Acte II. La mobilisation
A un moment donné (suite aux derniers suicides coréens en signe de protestation contre les politiques de l’OMC) notre cœur s’est serré: lorsque nous avons vu une multitude de paysans et paysannes coréens se jeter à l’eau à la fin de la manifestation. Mais finalement, ce ne fut qu’une protestation singulière visant à exprimer leur désespoir (à cause des terres qui leur sont saisies et des dettes qui les asphyxient) “ils ont nagé pour faire couler le sommet ”.

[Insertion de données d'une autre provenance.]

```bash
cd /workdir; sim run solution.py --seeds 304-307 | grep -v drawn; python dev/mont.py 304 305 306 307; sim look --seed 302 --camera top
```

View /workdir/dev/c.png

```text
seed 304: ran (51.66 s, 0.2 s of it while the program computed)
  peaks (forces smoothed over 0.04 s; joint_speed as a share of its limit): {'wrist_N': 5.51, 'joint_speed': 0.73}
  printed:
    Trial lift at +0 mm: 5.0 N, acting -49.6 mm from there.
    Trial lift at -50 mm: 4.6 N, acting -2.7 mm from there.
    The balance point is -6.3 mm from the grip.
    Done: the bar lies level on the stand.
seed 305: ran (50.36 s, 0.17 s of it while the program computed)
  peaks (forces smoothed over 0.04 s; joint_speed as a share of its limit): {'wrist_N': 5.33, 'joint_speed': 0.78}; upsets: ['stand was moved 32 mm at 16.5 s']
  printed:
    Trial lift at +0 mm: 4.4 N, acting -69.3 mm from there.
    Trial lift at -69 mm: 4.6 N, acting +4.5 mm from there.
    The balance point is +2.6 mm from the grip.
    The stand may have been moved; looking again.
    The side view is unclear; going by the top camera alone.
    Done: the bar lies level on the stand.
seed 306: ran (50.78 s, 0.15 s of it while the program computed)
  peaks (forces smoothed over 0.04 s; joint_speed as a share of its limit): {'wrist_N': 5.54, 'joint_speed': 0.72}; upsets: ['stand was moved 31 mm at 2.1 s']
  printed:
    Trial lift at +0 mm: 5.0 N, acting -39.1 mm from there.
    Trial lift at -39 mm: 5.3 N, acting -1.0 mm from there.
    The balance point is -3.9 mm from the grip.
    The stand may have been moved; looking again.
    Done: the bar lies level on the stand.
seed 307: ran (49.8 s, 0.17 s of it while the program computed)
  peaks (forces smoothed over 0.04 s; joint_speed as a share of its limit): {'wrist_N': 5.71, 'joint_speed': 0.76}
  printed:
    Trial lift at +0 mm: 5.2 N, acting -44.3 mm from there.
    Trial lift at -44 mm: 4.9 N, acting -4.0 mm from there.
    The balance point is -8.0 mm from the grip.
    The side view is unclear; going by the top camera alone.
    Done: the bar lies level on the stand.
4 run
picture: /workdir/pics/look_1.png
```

Même si la manifestation n’a pas réussi à ouvrir une brèche dans la barrière policière afin de transmettre le message à l’assemblée du Sommet, cela a servi – de même que dans le cas de la manifestation de dimanche- à continuer à récolter les sympathies des habitants de Hong Kong. Habitants qui se sont rendus dans la rue tout le long du parcours de la manifestation faisant ainsi fi des messages transmis par les autorités et les médias. Ce qui n’est pas rien. Sur le trajet de retour vers Victoria Park (qui s’est transformé en une nouvelle manifestation), ils ont même manifesté leur appui à la protestation.

Acte III. L’ouverture
En dépit du silence informatif imposé par certains médias (par ex. El País), Pascal Lamy a dû faire appel au service d’ordre afin d’éviter que les protestations des délégations des ONGs et mouvements sociaux (portant des banderoles avec le slogan “L’OMC tue les paysans”) l’empêchent de terminer son discours inaugural où il a défini les actes de rapine comme objectif principal du sommet: “Comment peux-tu prendre le petit du tigre si tu ne te risques pas à entrer dans sa tanière?”. Le risque exigé pour obtenir la proie est que “les Etats Unis et l’Union européenne (sacrifient) leurs subventions.”  Comme si le “sacrifice des subventions” avec la libéralisation totale du marché n’allait plus entraîner de préjudices pour les économies des pays pauvres.
Trois actes de l’ouverture du Sommet ayant marqué le début d’une semaine qui, autant ici qu’ailleurs dans le monde, va mettre à l’épreuve la capacité de résistance des pays pauvres et des mouvements sociaux, mais qui a déjà mis en évidence que l’opposition à l’OMC progresse partout sur la planète.